MORT DE MAUPASSANT
L'auteur de Bel-Ami disparaît le 6 juillet 1893, à 42 ans, des suites de la syphilis. Dans les journaux, les hommages émus de ses amis et confrères se multiplient.
Le 7 juillet 1893, Le Figaro, à l'instar de tous les autres titres de la presse nationale, a une triste nouvelle à annoncer à ses lecteurs :
« Maupassant est mort.
Il s'est éteint après plusieurs journées de convulsions douloureuses et sans avoir repris connaissance, hier, à onze heures du matin.
Mais il y a dix-huit mois qu'en réalité les Lettres françaises portaient le deuil de cet artiste admirable. C'est par une brumeuse matinée d'hiver, le 7 janvier 1892, qu'il nous fut ramené de Cannes où, dans un premier accès de délire, il avait tenté de se suicider. La face blême et déjà maigrie, l’œil hagard, il se laissa glisser hors de son wagon, comme hébété [...].
Et ce fut pour tous ceux qui étaient là une vision lamentable – comme le passage d'un spectre... On eut beau nous rassurer: « Névrose... Surmenage... Délire passager... » nous eûmes l'impression nette que c'était bien fini, et que Maupassant était mort. »
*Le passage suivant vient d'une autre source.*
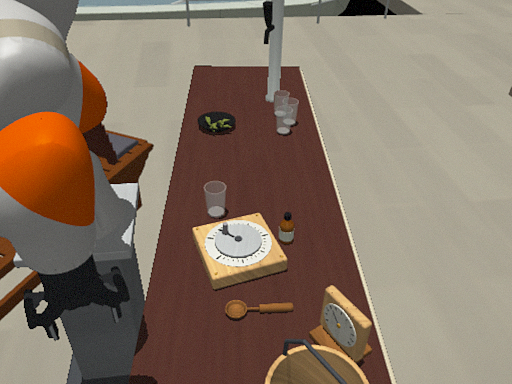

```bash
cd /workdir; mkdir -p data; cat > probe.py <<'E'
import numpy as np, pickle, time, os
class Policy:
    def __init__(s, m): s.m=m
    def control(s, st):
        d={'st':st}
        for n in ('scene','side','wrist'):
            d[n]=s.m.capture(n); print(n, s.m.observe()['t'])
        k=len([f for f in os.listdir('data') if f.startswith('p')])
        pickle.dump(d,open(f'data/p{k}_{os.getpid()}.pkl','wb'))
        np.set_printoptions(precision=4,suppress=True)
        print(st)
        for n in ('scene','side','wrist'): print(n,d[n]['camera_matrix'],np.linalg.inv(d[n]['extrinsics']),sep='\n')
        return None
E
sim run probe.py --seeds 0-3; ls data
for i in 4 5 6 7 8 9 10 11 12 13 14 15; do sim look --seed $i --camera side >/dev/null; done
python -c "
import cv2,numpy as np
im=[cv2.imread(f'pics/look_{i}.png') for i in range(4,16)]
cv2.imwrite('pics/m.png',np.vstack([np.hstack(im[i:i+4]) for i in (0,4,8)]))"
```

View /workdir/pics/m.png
Dans cet article, Émile Berr évoque à demi-mot une réalité bien connue de tous les proches de l'auteur de Bel-Ami et du Horla : l'écrivain était atteint d'une paralysie générale (ancien nom de la méningo-encéphalite) due à la syphilis, qu'il avait contractée seize ans auparavant. Depuis quelques années, son existence était devenue un vrai calvaire.
Victime d'une grave détérioration de son état physique et mental, et devenu méconnaissable, Maupassant avait tenté de se suicider le 2 janvier 1892. Avant d'être interné dans la clinique du psychiatre Émile Blanche, où il devait mourir dix-huit mois plus tard, à l'âge de 42 ans.
Dans le public et parmi ses nombreux amis du monde journalistique, l'émotion est grande. Le Journal va interviewer plusieurs auteurs célèbres pour avoir leur réaction : parmi eux, Emile Zola.
« M. Zola fut, on le sait, un des amis les plus intimes de Guy de Maupassant. Nous lui demandons son opinion sur l'homme et sur l'écrivain.
— L'homme, nous répond-il, était charmant. Je le vis pour la première fois chez Flaubert. C'était, alors, un tout jeune homme, à peine âgé de vingt-deux ou vingt-trois ans. Flaubert avait pour lui l'affection d'un père. Je me souviens qu'il lui corrigeait ses premiers essais littéraires comme un professeur corrige un devoir d'élève, s'emportant au sujet d'un adjectif impropre, raturant des mots et des phrases pour les remplacer par d'autres [...].
Quand Guy de Maupassant nous apporta Boule-de-Suif, nous demeurâmes tous interloqués. « C'est Flaubert qui a fait ça, pensions-nous. » — Non, ce n'était pas Flaubert, c'était bien Guy de Maupassant. La suite le prouva. Mais, malgré tout, Boule-de-Suif est resté, selon moi, son chef-d'œuvre.
Enfin, déclare Zola, Guy de Maupassant fut toujours un admirable ami. Son humeur était toujours égale. Sa conversation nous amusait beaucoup ; il mettait beaucoup d'art à conter de petites anecdotes. Il devenait même parfois hâbleur ce qui, du reste, n'ôtait rien au charme de sa causerie.
Ce fut aussi un charmeur de femmes. Toutes lui étaient acquises. Il avait cette galanterie, cet esprit fin et cette souplesse de manières qu'elles apprécient. »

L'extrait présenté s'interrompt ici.